This section describes how to expose Neptune from your cluster or VM to the outside.

You have two options:

  1. Use the ingress controller embedded within the Neptune installer.
  2. Provide your own ingress controller.

For more information on ingress controllers, see the Kubernetes documentation .

Parameter         Description Values
ingress_controller Determines whether the installer should deploy an ingress controller, or use an ingress controller already present in the cluster. If you're installing Neptune within a VM or on a fresh cluster, chances are you should go with the default.
  • embedded (default): the installer will install an Nginx ingress controller.
  • provided: the ingress controller will not be installed. It's assumed that you have an ingress controller working in the cluster.
  • provided-aws: a special value applicable to deployments on Amazon EKS clusters. The ingress controller will not be installed and the Neptune services will be deployed in a way compatible with AWS Application Load Balancer.
    • Note: AWS-specific annotations still need to be configured via the ingress_annotations parameter (see Ingress options). Also keep in mind that prior to the installation, your EKS cluster needs to be configured to provision ALBs for ingress resources.1
service_exposition_type Valid only if ingress_controller is set to embedded (the default). Determines the way Neptune's embedded ingress controller is exposed.
  • LoadBalancer: usually the preferred option when running in a cloud environment. It provisions a load balancer that points to Neptune.2
  • NodePort (default): commonly used when deploying Neptune on your own hardware, especially when using the single VM setup. In this case, Neptune will be exposed on port 30080 on every node of your Kubernetes cluster.3

Ingress options#

The options below require some understanding of Kubernetes concepts. You can skip them if you're installing Neptune within a VM and plan to add a separate load balancer to strip TLS.

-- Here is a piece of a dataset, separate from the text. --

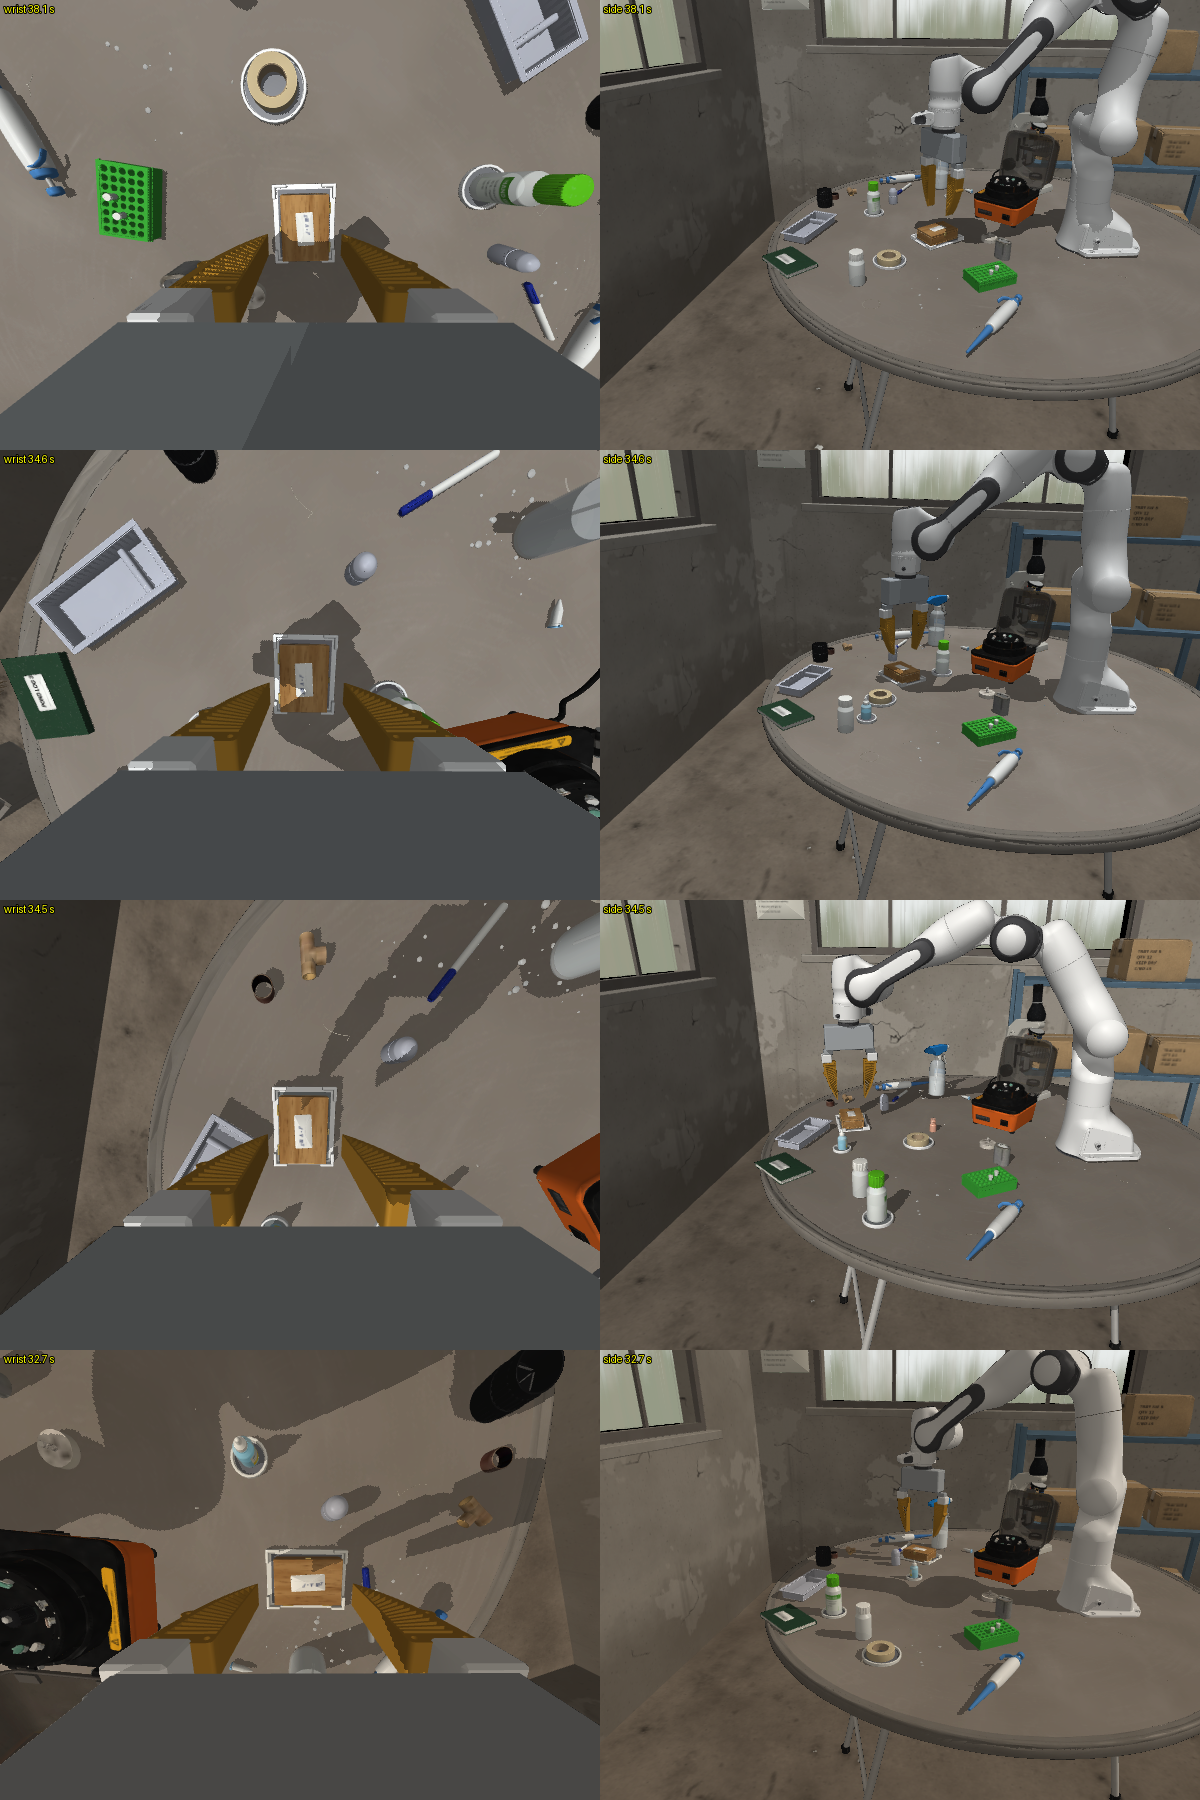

Parameter        Description
ingress_host Defines a domain at which the ingress controller will listen for requests to Neptune. Translates directly to .spec.rules[].host in Neptune's ingress. Note: If this option is set, Neptune will be available only through this domain.
ingress_annotations Dictionary that translates directly to .metadata.annotations in Neptune's ingress. You can use this option to configure behavior specific to your provided ingress controller, such as forcing an SSL redirect.
ingress_labels Dictionary that translates directly to .metadata.labels in Neptune's ingress. Note: the Neptune installer might add a few labels. In particular, the label names app, chart, release, and heritage are reserved. Setting these will cause the installation to fail.
ingress_tls_secret Name of a secret in the target namespace containing a valid TLS certificate and key for the ingress to use. If defined, the values of ingress_tls_cert and ingress_tls_key are ignored.
ingress_tls_cert, ingress_tls_key Base64-encoded TLS certificate and private key. The installer uses these two values to build a secret and provide it to .spec.tls.secretName in Neptune's ingress.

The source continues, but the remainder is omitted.